Когда кто-то врывается в твою жизнь, да еще столь необычным образом, возбуждает такое сильное влечение к себе, а потом уходит из нее, не назвав даже своего имени, отчего все это становится еще более таинственным, загадочным… Какое имя можно ему дать?
Она слегка улыбнулась своей романтичности.
В ту ночь она назвала его единственным и, как ей показалось, вполне подходящим для него именем — Незнакомец. В этом имени была некоторая театральность, но он и был слегка театрален, с тихим, почти таинственным голосом, темными глазами, с порывистой лаской, которая могла означать или все… или ничего. «Господи, какой же романтичной, оказывается, я могу быть», — горестно вздохнула Хилма.

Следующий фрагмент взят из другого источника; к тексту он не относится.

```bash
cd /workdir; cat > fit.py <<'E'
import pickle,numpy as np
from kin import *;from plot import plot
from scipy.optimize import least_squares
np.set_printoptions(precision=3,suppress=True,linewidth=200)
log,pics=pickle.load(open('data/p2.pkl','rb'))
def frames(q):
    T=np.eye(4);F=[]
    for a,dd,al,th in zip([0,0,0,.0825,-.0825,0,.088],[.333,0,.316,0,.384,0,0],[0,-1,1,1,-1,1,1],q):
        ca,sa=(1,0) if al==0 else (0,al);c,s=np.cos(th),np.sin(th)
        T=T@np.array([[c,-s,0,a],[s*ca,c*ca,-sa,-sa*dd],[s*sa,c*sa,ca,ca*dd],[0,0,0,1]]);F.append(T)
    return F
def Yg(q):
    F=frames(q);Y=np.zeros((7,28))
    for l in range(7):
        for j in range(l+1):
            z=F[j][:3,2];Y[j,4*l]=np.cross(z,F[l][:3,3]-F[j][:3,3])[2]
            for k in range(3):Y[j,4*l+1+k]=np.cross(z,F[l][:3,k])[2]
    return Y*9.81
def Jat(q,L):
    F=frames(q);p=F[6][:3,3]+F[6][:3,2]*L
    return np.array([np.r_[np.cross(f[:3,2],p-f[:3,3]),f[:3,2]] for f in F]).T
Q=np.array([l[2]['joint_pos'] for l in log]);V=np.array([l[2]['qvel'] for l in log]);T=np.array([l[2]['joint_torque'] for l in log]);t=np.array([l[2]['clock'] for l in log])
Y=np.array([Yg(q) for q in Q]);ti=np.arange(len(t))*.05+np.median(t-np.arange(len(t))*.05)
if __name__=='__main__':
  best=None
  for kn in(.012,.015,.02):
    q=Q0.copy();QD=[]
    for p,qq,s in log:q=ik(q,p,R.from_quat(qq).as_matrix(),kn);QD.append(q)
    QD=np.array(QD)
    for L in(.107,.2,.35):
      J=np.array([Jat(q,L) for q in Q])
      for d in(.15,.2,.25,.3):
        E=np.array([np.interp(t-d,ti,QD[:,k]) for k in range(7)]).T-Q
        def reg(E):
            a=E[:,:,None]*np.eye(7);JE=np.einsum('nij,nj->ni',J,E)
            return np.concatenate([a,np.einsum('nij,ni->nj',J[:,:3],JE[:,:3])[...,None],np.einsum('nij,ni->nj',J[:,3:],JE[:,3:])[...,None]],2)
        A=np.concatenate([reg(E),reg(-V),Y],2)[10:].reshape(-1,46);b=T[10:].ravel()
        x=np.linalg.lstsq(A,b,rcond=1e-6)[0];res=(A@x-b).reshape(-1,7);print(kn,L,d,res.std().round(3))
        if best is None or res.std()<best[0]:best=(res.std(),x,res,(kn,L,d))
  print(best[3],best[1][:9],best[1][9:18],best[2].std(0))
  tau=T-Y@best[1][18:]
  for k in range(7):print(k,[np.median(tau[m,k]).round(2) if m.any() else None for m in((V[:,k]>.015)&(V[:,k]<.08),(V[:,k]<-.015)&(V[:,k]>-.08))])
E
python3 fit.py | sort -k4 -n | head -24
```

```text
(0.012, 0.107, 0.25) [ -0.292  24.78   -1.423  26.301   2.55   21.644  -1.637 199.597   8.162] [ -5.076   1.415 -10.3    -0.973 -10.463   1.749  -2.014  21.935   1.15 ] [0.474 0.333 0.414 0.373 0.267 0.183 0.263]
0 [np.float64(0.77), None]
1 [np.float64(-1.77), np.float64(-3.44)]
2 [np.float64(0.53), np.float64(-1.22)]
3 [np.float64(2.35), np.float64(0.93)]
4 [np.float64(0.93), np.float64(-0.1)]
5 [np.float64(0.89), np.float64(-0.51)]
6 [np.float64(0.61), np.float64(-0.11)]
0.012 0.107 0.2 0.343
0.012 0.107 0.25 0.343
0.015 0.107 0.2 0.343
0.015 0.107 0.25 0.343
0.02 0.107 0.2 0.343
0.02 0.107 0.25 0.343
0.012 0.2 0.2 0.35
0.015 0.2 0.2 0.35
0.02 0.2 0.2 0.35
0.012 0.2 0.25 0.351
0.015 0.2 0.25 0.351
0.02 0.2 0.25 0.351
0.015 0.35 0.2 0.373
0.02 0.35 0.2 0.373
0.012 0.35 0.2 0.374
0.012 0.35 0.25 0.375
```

Конечно, в реальной жизни все иначе. Той ночью они много рассуждали об этом. Он сказал тогда, что они похожи и потому хорошо понимают мотивы поступков друг друга. И это действительно так. Она понимала, что он должен жениться на богатой, а он, что она должна выйти замуж за более чем обеспеченного и преуспевающего Роджера. И оба они решили, что встречаться им неразумно.
«Но никто из нас не сказал, почему неразумно», — подумала Хилма. И снова она вспомнила ту темную комнату и его руки, нежно ласкающие ее…
В последующие дни упоминания об «убийстве в квартире» свелись к коротеньким заметкам, да и то не в центральных газетах. В одной из заметок высказывалось предположение, что «убитый занимался кое-какими недостойными делами».
— Я считаю, что это просто гадкие сплетни, — уверенно заявила миссис Арнолл. — Полагаю, что они имеют в виду наркотики или шантаж, словом, что-то в этом роде. Но я не представляю себе, что тот, с кем мы познакомились в Торкее, мог оказаться таким.
Хилма с иронией подумала, что такое мнение матери об этом мерзком типе сложилось под впечатлением чарующей красоты курортного пейзажа Торкея…
По четвергам миссис Арнолл устраивала, как она сама их называла, «крохотулечные званые обеды». Конечно, они ничего общего не имели с теми изысканными обедами, которые бывали в прошлые дни ее счастливой жизни. Теперь это были просто вечера, в основном для жениха Хилмы, чтобы доставить ему удовольствие от общения в семейном кругу.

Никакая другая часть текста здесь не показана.